33A.1 Expert opinion evidence is admissible in criminal proceedings at common law if, in summary, (i) it is relevant to a matter in issue in the proceedings; (ii) it is needed to provide the court with information likely to be outside the court’s own knowledge and experience; and (iii) the witness is competent to give that opinion.
33A.2 Legislation relevant to the introduction and admissibility of such evidence includes section 30 of the Criminal Justice Act 1988, which provides that an expert report shall be admissible as evidence in criminal proceedings whether or not the person making it gives oral evidence, but that if he or she does not give oral evidence then the report is admissible only with the leave of the court; and Part 33 of the Criminal Procedure Rules, which in exercise of the powers conferred by section 81 of the Police and Criminal Evidence Act 1984 and section 20 of the Criminal Procedure and Investigations Act 1996 requires the service of expert evidence in advance of trial in the terms required by those rules.
33A.3 In the Law Commission report entitled ‘Expert Evidence in Criminal Proceedings in England and Wales’, report number 325, published in March, 2011, the Commission recommended a statutory test for the admissibility of expert evidence. However, in its response the government declined to legislate. The common law, therefore, remains the source of the criteria by reference to which the court must assess the admissibility and weight of such evidence; and rule 33.4 of the Criminal Procedure Rules lists those matters with which an expert’s report must deal, so that the court can conduct an adequate such assessment.
33A.4 In its judgment in R -v- Dlugosz & Others  EWCA Crim 2, the Court of Appeal observed (at paragraph 11): ‘It is essential to recall the principle which is applicable, namely in determining the issue of admissibility, the court must be satisfied that there is a sufficiently reliable scientific basis for the evidence to be admitted. If there is then the court leaves the opposing views to be tested before the jury.’ Nothing at common law precludes assessment by the court of the reliability of an expert opinion by reference to substantially similar factors to those the Law Commission recommended as conditions of admissibility, and courts are encouraged actively to enquire into such factors.
33A.5 Therefore factors which the court may take into account in determining the reliability of expert opinion, and especially of expert scientific opinion, include:
(a) the extent and quality of the data on which the expert’s opinion is based, and the validity of the methods by which they were obtained;
(b) if the expert’s opinion relies on an inference from any findings, whether the opinion properly explains how safe or unsafe the inference is (whether by reference to statistical significance or in other appropriate terms);
(c) if the expert’s opinion relies on the results of the use of any method (for instance, a test, measurement or survey), whether the opinion takes proper account of matters, such as the degree of precision or margin of uncertainty, affecting the accuracy or reliability of those results;
(d) the extent to which any material upon which the expert’s opinion is based has been reviewed by others with relevant expertise (for instance, in peerreviewed publications), and the views of those others on that material;
(e) the extent to which the expert’s opinion is based on material falling outside the expert’s own field of expertise;
(f) the completeness of the information which was available to the expert, and whether the expert took account of all relevant information in arriving at the opinion (including information as to the context of any facts to which the opinion relates);
(g) if there is a range of expert opinion on the matter in question, where in that range the expert’s own opinion lies and whether the expert’s preference has been properly explained; and
(h) whether the expert’s methods followed established practice in the field and, if they did not, whether the reason for the divergence has been properly explained.

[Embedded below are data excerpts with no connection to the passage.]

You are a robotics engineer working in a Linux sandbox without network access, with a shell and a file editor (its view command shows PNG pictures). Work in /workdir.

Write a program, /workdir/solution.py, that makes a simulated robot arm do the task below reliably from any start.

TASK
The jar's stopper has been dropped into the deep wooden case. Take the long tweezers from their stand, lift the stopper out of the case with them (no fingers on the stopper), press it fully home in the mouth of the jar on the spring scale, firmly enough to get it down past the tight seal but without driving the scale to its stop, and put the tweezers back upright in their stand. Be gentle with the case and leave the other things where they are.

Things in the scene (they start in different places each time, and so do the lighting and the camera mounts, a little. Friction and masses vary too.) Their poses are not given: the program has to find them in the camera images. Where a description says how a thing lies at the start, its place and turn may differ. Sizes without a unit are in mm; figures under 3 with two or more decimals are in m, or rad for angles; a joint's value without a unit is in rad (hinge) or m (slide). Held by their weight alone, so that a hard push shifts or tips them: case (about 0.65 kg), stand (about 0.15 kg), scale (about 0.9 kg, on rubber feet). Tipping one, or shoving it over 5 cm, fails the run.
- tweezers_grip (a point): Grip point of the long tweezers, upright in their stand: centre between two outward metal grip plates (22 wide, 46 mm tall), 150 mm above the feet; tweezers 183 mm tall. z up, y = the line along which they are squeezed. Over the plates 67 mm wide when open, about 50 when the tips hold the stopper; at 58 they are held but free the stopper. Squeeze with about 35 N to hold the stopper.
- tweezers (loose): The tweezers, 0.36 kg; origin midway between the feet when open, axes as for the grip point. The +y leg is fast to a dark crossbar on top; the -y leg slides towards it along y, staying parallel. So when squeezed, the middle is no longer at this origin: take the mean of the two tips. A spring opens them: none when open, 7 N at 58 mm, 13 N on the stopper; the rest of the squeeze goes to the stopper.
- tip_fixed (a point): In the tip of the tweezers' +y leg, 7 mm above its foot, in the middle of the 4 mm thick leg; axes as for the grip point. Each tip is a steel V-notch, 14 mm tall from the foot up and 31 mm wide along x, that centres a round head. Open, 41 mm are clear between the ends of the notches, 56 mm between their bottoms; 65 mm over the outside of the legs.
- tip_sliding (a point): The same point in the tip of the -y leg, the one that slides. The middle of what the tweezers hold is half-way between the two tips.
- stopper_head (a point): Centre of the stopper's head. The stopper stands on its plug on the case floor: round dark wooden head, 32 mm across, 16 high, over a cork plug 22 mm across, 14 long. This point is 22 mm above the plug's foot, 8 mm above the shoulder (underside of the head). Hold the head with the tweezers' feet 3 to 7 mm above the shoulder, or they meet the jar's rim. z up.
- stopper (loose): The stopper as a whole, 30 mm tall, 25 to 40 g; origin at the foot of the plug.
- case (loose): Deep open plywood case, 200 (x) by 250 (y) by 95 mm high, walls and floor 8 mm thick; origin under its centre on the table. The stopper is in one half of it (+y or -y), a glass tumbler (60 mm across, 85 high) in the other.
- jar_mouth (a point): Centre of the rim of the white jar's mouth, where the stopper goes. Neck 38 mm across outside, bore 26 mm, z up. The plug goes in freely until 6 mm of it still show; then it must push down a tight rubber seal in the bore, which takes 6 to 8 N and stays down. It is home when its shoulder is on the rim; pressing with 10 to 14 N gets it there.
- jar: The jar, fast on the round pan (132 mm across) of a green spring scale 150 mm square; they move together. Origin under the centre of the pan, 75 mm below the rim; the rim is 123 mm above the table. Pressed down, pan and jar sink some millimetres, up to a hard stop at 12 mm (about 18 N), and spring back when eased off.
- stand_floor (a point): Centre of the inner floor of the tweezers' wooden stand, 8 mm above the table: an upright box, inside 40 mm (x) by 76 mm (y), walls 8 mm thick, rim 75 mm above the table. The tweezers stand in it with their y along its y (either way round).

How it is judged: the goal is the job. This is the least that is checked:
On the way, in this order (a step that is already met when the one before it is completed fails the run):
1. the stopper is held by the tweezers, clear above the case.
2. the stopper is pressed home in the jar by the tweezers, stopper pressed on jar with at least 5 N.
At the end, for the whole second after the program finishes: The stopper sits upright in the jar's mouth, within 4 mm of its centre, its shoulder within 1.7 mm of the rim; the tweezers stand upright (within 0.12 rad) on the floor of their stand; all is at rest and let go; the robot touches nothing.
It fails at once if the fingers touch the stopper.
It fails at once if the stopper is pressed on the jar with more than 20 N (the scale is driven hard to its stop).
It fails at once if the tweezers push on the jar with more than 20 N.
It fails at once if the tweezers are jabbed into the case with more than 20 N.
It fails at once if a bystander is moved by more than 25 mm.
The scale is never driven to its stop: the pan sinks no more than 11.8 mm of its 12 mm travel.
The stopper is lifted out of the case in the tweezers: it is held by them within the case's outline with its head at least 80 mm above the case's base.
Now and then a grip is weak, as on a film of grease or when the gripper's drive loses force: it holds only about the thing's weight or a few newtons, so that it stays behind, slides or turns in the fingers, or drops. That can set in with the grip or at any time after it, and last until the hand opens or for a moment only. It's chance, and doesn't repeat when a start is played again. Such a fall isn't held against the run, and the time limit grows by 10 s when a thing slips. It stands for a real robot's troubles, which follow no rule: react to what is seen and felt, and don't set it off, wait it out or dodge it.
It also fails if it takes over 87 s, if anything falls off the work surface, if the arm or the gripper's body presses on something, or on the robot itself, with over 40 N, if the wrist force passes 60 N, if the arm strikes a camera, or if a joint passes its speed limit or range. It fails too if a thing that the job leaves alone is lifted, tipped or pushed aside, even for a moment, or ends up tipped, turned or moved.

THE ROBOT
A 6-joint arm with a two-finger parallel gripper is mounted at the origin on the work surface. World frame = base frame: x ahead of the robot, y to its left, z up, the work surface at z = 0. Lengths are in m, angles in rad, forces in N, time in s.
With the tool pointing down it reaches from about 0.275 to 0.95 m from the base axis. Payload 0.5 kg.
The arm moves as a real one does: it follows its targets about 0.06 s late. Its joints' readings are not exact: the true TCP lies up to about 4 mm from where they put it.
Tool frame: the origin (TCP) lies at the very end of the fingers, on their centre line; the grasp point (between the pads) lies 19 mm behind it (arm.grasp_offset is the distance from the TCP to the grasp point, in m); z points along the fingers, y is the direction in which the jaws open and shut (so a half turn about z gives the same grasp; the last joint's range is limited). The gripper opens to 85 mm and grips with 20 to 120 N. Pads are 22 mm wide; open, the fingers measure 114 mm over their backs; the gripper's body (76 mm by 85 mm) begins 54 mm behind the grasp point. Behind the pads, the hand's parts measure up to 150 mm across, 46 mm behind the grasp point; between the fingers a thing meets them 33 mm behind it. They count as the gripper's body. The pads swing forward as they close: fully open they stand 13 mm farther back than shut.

33A.6 In addition, in considering reliability, and especially the reliability of expert scientific opinion, the court should be astute to identify potential flaws in such opinion which detract from its reliability, such as:
(a) being based on a hypothesis which has not been subjected to sufficient scrutiny (including, where appropriate, experimental or other testing), or which has failed to stand up to scrutiny;
(b) being based on an unjustifiable assumption;
(c) being based on flawed data;
(d) relying on an examination, technique, method or process which was not properly carried out or applied, or was not appropriate for use in the particular case; or
(e) relying on an inference or conclusion which has not been properly reached.
We were entirely unsurprised by the Government’s decision not to fund any of the proposed changes that arose from the Law Commission’s detailed and careful work investigating the reliability of expert evidence. Indeed, those who have observed the Ministry of Justice’s approach to limiting expert witness fees paid out of the legal aid fund – an unsophisticated and irrational scheme that pays no heed to the effect on access to justice – cannot be taken aback that the Government is unwilling to pay for the recommended reliability test. But the problems highlighted by the Law Commission remain, and it is the duty of all who are interested in justice to do what they can to ameliorate them.
Experts could, perhaps, do worse than to test their own opinions against the reliability factors set out by the Law Commission and embodied in this latest addition to the CrimPR.